You're probably well aware of the fact that energy companies use vast amounts of water and sand in the fracking process. However, you might not know that sand is just one of many proppants used by the energy industry. The growing use of proppants has its producers piggybacking on the shale boom and in so doing, offering investors an interesting way to invest in the growth of oil and gas production.
As I personally dug deeper into the proppant industry I became convinced that this was a story worth owning. Last week I decided to commit some of my own capital to the industry and welcomed Hi-Crush Partners (NYSE:HCLP) to my portfolio. I thought I'd share with you why I felt compelled to invest in this proppant producer.
What's a proppant?
Proppants are used by the oil and gas industry to prop up the fractures in a well to enhance the flow of oil and gas out of the well. There are several types of proppants with Hi-Crush and US Silica Holdings (NYSE:SLCA) both producing raw frack sand while CARBO Ceramics (NYSE:CRR) produces both a ceramic proppant and resin-coated sand.
Sand is the low-cost option for producers but it's not always the best option. Because CARBO's ceramic proppants are of a uniform shape and size, it allows for more oil and gas to flow through. That being said, more than three-quarters of the proppant market is raw frack sand. It's a market that's projected to nearly double over the next 10 years from 16.7 million tons in 2011 to 31.5 million tons by 2021 as you can see from the following chart:
With frack sand being a volume market, I'd prefer to stick with the lowest-cost producer and Hi-Crush Partners is among the best in that department.
Why Hi-Crush Partners?
Not only is Hi-Crush a pure-play, low-cost producer of frack sand, but I'm drawn to the fact that the company is structured as a master limited partnership.

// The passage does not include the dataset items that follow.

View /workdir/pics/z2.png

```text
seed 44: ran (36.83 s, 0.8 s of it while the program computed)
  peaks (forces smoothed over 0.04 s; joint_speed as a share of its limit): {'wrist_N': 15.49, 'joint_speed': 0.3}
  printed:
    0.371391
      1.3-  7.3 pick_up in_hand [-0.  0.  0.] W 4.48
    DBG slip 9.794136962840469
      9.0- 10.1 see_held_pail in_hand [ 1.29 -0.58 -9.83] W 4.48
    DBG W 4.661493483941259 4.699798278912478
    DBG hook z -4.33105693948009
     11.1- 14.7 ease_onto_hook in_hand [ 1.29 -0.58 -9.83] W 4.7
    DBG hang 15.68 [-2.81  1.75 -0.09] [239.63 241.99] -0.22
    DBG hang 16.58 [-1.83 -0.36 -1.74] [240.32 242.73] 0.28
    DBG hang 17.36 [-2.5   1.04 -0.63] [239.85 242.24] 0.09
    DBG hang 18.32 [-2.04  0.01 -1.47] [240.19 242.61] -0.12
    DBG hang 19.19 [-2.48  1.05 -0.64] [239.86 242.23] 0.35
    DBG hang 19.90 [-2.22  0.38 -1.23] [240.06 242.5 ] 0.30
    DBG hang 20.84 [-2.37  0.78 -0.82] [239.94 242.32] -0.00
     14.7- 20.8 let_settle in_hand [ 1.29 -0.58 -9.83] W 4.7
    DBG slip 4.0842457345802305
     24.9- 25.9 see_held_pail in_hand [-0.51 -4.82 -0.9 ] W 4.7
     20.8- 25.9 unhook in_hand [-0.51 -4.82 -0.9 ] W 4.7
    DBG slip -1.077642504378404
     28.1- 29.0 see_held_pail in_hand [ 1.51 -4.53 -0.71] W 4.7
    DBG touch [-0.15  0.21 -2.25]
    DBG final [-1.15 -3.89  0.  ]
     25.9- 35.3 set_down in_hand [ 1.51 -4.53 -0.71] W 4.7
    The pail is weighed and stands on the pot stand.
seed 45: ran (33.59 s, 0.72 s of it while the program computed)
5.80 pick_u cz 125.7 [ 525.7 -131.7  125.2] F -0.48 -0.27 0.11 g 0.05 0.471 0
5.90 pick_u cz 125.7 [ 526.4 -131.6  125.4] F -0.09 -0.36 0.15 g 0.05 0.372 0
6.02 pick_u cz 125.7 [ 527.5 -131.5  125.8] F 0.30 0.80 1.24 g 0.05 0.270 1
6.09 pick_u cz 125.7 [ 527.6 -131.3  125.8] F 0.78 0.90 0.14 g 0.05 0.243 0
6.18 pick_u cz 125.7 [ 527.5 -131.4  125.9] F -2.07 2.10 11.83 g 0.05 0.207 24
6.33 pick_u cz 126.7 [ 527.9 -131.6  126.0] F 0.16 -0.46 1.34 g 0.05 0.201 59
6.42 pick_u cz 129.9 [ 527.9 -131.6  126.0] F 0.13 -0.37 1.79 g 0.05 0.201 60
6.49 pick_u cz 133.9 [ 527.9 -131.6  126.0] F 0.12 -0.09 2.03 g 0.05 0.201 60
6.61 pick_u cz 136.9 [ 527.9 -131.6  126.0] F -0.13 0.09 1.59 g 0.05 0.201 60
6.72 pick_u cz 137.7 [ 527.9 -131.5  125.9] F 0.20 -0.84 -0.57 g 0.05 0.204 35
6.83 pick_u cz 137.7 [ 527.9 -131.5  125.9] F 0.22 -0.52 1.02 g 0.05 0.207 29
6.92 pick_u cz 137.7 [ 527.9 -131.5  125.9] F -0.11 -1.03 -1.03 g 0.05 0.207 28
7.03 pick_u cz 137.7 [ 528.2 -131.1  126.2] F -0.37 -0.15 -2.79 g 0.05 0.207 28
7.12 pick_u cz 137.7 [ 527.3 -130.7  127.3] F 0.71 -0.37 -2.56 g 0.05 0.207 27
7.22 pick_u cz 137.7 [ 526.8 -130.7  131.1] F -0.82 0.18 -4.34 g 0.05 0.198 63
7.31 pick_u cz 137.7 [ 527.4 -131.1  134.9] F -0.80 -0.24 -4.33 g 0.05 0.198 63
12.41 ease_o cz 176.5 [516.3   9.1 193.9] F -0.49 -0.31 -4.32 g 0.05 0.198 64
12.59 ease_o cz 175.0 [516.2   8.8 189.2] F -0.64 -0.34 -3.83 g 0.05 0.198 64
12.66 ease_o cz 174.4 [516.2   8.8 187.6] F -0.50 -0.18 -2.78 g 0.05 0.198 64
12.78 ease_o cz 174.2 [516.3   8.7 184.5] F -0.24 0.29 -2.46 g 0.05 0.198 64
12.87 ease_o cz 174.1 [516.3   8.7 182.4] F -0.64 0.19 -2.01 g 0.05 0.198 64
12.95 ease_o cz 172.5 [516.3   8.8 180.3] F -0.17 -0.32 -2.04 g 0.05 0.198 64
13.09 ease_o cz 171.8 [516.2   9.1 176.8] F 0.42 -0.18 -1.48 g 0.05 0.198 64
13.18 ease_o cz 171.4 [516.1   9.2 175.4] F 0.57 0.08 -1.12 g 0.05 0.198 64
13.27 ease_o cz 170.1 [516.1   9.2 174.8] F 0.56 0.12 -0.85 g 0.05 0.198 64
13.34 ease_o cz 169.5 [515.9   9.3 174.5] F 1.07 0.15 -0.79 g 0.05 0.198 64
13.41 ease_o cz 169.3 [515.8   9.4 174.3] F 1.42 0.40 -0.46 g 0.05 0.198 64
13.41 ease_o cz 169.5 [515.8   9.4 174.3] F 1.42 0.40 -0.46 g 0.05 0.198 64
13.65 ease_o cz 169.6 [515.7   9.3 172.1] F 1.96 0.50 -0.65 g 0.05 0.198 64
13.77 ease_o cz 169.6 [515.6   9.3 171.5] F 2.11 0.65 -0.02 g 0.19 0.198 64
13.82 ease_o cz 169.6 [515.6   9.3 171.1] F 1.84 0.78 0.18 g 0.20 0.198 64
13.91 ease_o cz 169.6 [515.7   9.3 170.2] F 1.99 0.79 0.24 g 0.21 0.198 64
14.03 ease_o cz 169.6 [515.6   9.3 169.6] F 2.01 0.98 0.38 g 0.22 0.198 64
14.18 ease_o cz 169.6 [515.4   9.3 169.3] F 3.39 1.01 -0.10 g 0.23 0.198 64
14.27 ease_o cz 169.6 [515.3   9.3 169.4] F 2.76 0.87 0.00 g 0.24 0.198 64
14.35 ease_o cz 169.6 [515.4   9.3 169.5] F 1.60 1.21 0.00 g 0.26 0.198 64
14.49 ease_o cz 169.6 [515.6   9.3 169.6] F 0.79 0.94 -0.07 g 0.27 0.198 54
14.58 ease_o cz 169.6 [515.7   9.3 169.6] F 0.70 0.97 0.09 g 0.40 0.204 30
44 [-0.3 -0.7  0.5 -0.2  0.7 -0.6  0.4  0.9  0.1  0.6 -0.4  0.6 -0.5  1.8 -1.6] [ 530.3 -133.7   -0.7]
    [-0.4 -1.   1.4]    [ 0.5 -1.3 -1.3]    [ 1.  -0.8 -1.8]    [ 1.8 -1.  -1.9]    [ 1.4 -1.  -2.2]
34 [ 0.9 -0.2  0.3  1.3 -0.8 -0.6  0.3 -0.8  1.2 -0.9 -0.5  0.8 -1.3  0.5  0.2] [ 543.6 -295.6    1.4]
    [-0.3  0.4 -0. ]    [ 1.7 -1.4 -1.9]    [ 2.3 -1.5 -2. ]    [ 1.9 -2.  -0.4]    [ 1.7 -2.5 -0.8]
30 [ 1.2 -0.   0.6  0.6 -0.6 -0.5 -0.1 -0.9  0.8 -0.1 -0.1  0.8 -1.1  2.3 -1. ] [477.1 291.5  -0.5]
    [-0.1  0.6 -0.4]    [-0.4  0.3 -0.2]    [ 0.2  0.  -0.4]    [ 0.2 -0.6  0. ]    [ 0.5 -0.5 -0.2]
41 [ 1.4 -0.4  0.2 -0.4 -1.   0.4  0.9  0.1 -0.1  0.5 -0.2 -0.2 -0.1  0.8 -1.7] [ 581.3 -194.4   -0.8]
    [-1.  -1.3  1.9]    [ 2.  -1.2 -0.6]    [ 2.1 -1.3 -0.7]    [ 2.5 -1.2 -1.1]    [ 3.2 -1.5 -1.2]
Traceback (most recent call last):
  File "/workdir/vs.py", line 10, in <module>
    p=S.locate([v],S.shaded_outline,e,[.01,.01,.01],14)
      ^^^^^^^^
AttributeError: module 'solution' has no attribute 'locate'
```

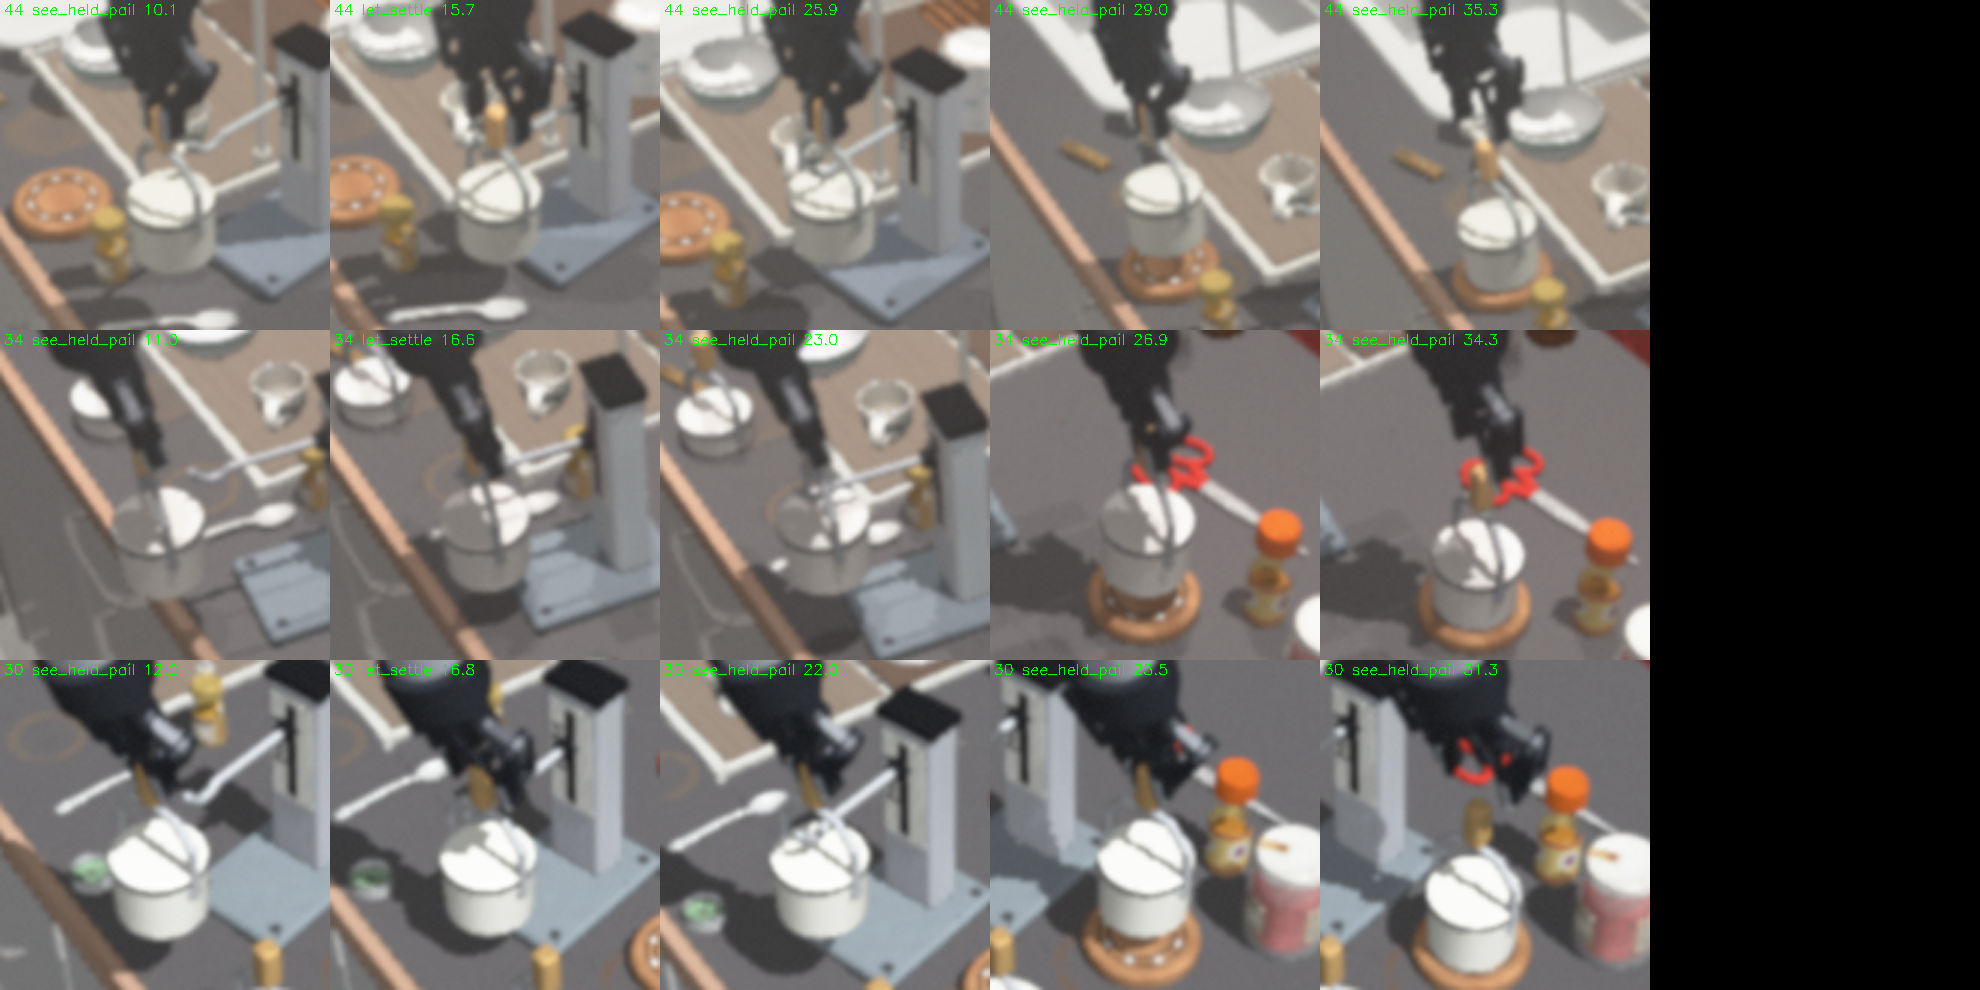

As such, Hi-Crush distributes most of its earnings back to unitholders. At last count that amounted to $1.90 in annual distributions and equated to a yield of nearly 10%.

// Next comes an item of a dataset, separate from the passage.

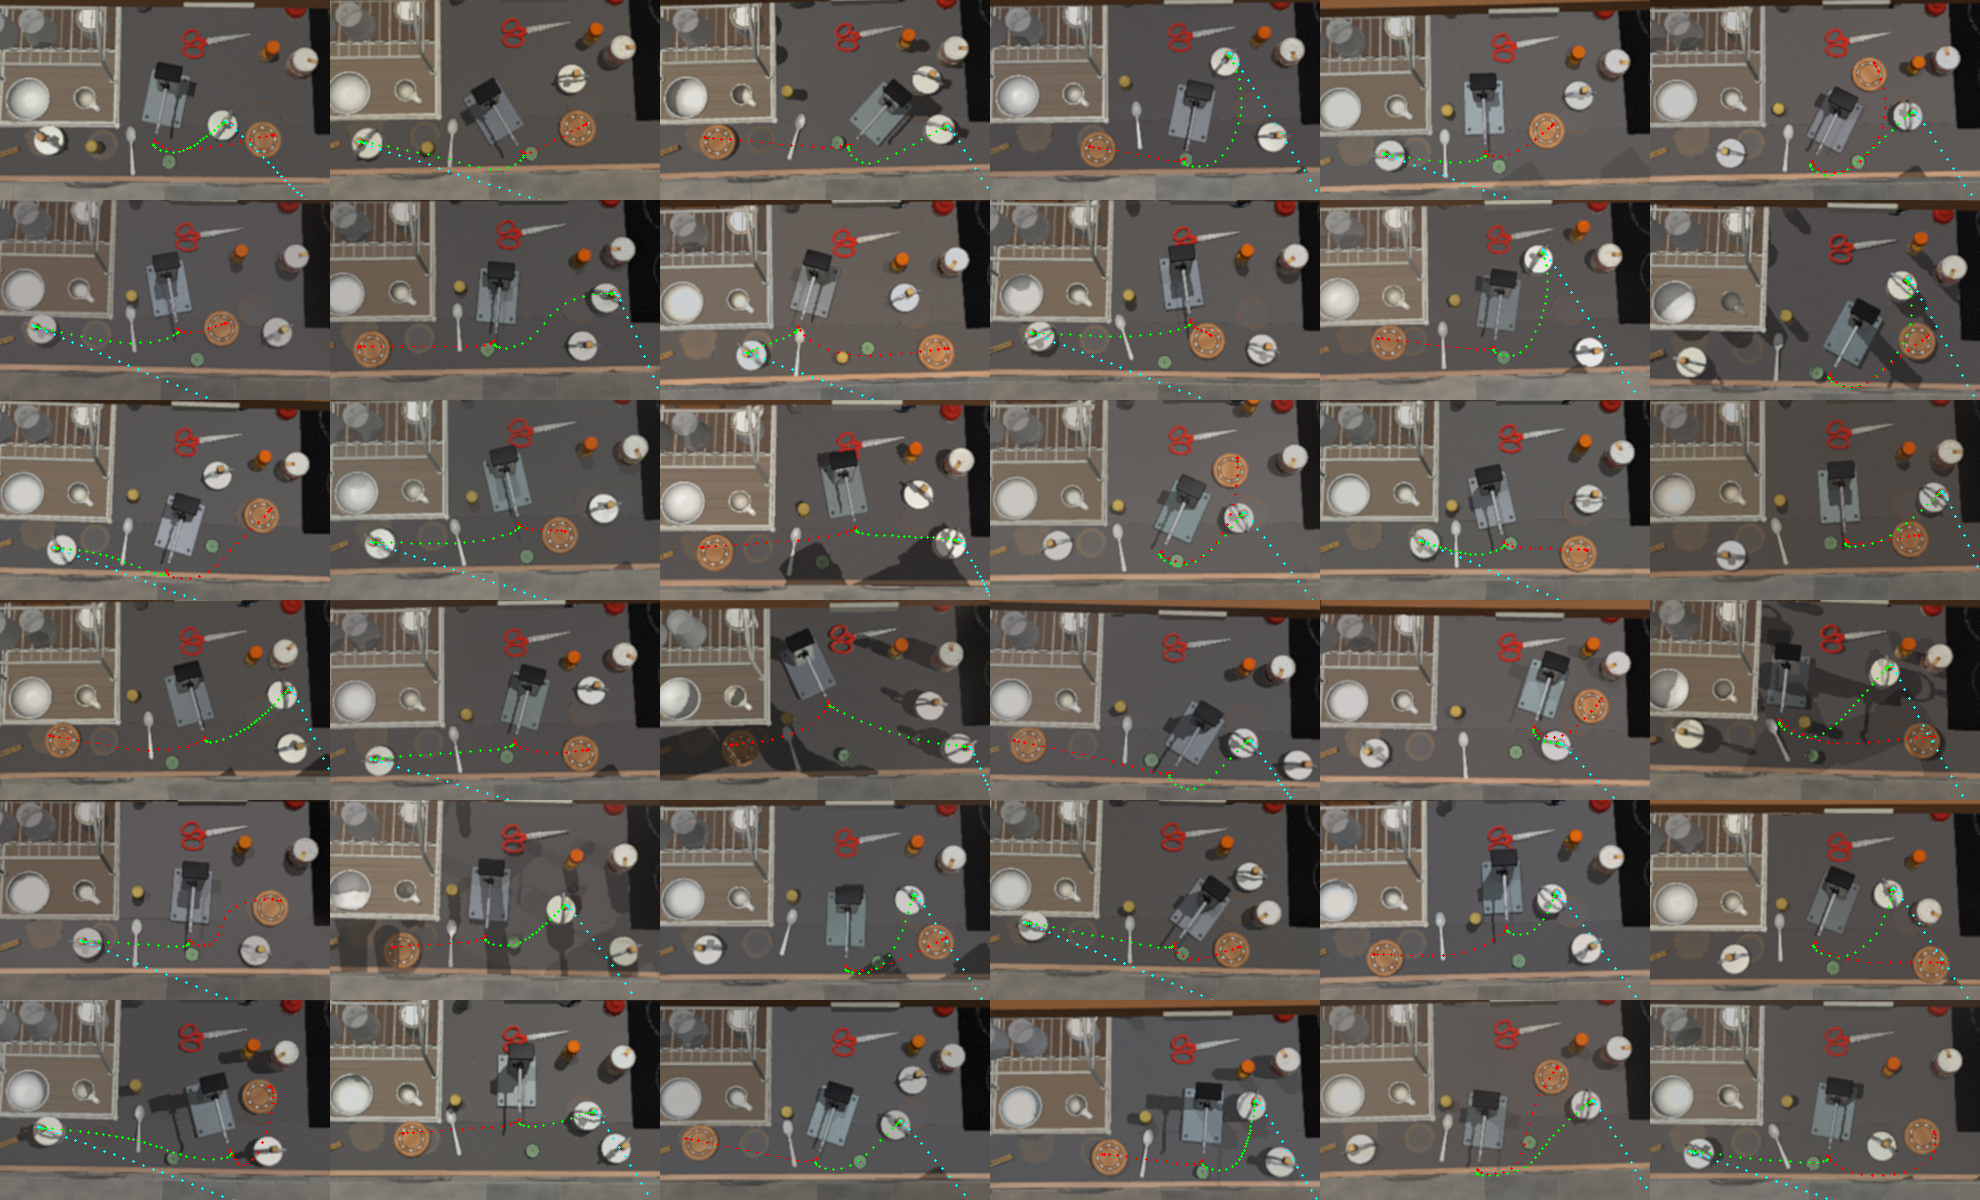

For my money, Hi-Crush is a better bet because it offers me a simple pure play on the growing frack sand market. US Silica, on the other hand, is more diversified as it boasts over 200 products and 1,400 customers. While that might appeal to other investors, it wasn't what I was looking for. Meanwhile, CARBO's products are not expected to take market share from raw frack sand so while its overall market will grow, it doesn't appear that it will claim much, if any, of the raw frack sand market.
What's the risk?
The biggest risk for Hi-Crush is customer concentration. One of its four main customers, Baker Hughes (NYSE:BHI) decided to bail on its contract last year. That sent shares of Hi-Crush down sharply and the loss of another customer could signal greater problems at the company. A core thesis to owning Hi-Crush is the long-term contracts it has with customers which secures the high investor payout. Currently, the company has fixed price contracts with an average life of more than three years. If the security of these contracts begins to crumble, it could be time to walk away.
Final Foolish thoughts
One final note, I did not buy shares outright. Instead, I wrote puts in order to buy shares cheaper or to earn income. For me, this was about managing my risk giving the fact that the market seems to be hitting new highs almost daily. That being said, I think Hi-Crush will end up being a long-term winner for my portfolio and I'd just prefer to buy it a bit cheaper.